I got so, sick. of. eggs.

The crash

I muscled through to the end of the six-week program. By all accounts, I’d been a model student. I’d lost pounds and inches. I also felt like I was starving.

The end of the diet coincided with Christmas, and cookies were everywhere. I was tired of counting grams and turning down what I wanted. It was the perfect storm, and I rebounded hard.

For the next few months, I frequently ate past the point of fullness. At times, I felt almost frantic about eating all the foods I’d been missing.

My goal jeans went back to the high shelf in the closet, and my pants grew tighter. Like so many before me, I gained back what I’d lost and then some. I had joined the ranks of yo-yo dieters. 

I couldn’t help but feel shame. Shame that I didn’t trust my instincts and bail when I started to obsess. Shame that with all my knowledge and experience, I’d fallen into a trap I’d warned other people about. Shame that I’d punished my body like this. 

What I learned

I don’t share my story to dissuade you from eating low-carb, trying macro-counting or carb-cycling, or even seeking to lose weight. I believe you have the right to be satisfied (or not) with your body and the right to change (or not) how you’re eating. (Read: Let’s Talk About Weight.)

I share my story because I learned a lot about myself in this process, and there might be something in those lessons that could help you too.

Lesson #1: For me, food tracking is triggering. There is evidence that some people who track eating (or fitness) are at higher risk for fixating on their diets and restricting their intake–yet other research doesn’t find this. In other words, it’s individual. I know that logging what I eat makes me preoccupied with food, and that isn’t healthy.

Lesson #2: For me, low-carb eating is miserable. The longer I’m a dietitian, the more I believe that different ways of eating work for different people. One person’s perfect plan is another one’s exercise in deprivation and denial. Some people thrive on a mostly meat-and-veggies diet.
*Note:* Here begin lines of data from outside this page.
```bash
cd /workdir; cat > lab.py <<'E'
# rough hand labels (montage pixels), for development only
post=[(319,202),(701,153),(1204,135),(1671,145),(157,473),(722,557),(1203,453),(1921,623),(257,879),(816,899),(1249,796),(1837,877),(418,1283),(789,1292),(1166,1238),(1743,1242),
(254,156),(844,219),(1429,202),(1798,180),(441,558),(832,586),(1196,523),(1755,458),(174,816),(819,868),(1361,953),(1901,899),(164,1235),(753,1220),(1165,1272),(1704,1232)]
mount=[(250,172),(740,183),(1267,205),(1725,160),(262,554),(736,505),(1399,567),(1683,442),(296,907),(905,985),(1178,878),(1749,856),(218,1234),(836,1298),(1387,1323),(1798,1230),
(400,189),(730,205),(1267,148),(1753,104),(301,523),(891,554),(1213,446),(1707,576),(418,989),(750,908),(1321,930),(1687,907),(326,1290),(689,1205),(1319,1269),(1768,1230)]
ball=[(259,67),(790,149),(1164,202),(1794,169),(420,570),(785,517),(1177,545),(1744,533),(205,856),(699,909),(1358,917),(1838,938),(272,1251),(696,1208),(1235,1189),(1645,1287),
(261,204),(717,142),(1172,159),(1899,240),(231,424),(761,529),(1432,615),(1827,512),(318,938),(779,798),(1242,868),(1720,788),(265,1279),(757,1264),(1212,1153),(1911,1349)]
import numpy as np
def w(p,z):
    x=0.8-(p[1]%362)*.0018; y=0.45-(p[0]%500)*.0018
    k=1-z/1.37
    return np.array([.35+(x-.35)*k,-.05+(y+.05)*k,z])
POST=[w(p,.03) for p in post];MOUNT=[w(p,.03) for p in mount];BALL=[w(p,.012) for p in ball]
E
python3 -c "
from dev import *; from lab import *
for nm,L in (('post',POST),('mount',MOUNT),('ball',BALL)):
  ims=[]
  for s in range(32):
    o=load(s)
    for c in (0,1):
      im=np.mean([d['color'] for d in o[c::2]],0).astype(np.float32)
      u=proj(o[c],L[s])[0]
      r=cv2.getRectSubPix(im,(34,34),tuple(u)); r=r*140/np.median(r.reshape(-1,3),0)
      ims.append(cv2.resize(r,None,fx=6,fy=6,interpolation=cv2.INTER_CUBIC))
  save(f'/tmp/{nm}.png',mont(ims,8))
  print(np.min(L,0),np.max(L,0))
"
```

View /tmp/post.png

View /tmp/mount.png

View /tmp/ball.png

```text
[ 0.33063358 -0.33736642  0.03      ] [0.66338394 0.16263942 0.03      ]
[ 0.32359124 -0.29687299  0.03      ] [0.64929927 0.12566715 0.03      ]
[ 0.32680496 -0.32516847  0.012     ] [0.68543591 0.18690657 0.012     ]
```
But so many of my favorite foods are rich in carbohydrates, from berries and oatmeal to pasta and cookies. I don’t want to live in a world where I can only have those foods on “cheat days”. (I don’t want to live in a world where I have to “cheat” at all.)

Lesson #3: For me, no jeans are worth it. Walking around in my goal jeans utterly desperate for an apple was an all-time low, and one I never want to repeat. Following this experience, I decided it was the last “diet” I’d ever go on, the last time I’d make changes that feel extreme to me.

I’m sure I’ll continue to adjust what and how I eat, as I figure out what feels best as I get older. But being in larger pants, able to eat foods I enjoy and not fixate on the grams of carbohydrate in an apple or piece of cake, is a trade-off I’m 100 percent willing to make. 

That said, I recognize that my goals were only aesthetic. I wasn’t trying to wean myself off diabetes medication or lower my blood pressure. I understand that some people may have health-related reasons for making changes to what they eat, and I respect that.

My message for you

This was my experience. Yours may be different. Nobody is the same. It’s okay if something works well for you and not for me. It’s okay if something feels right to your best friend but awful to you. There’s nothing wrong with you if your experience is different from someone else’s.

It’s also okay to bail on something you thought might be helpful but turns out to be harmful to your mental or physical health.

My approach has always been to share what works (and doesn’t) for me and my family, so you can make the decisions that feel good for you.

But I will tell you this: Be kind to yourself. That includes being kind to your body. Eating when you’re hungry is kind. Nourishing yourself so you have energy is kind. Enjoying your food is being kind. Starving yourself is not.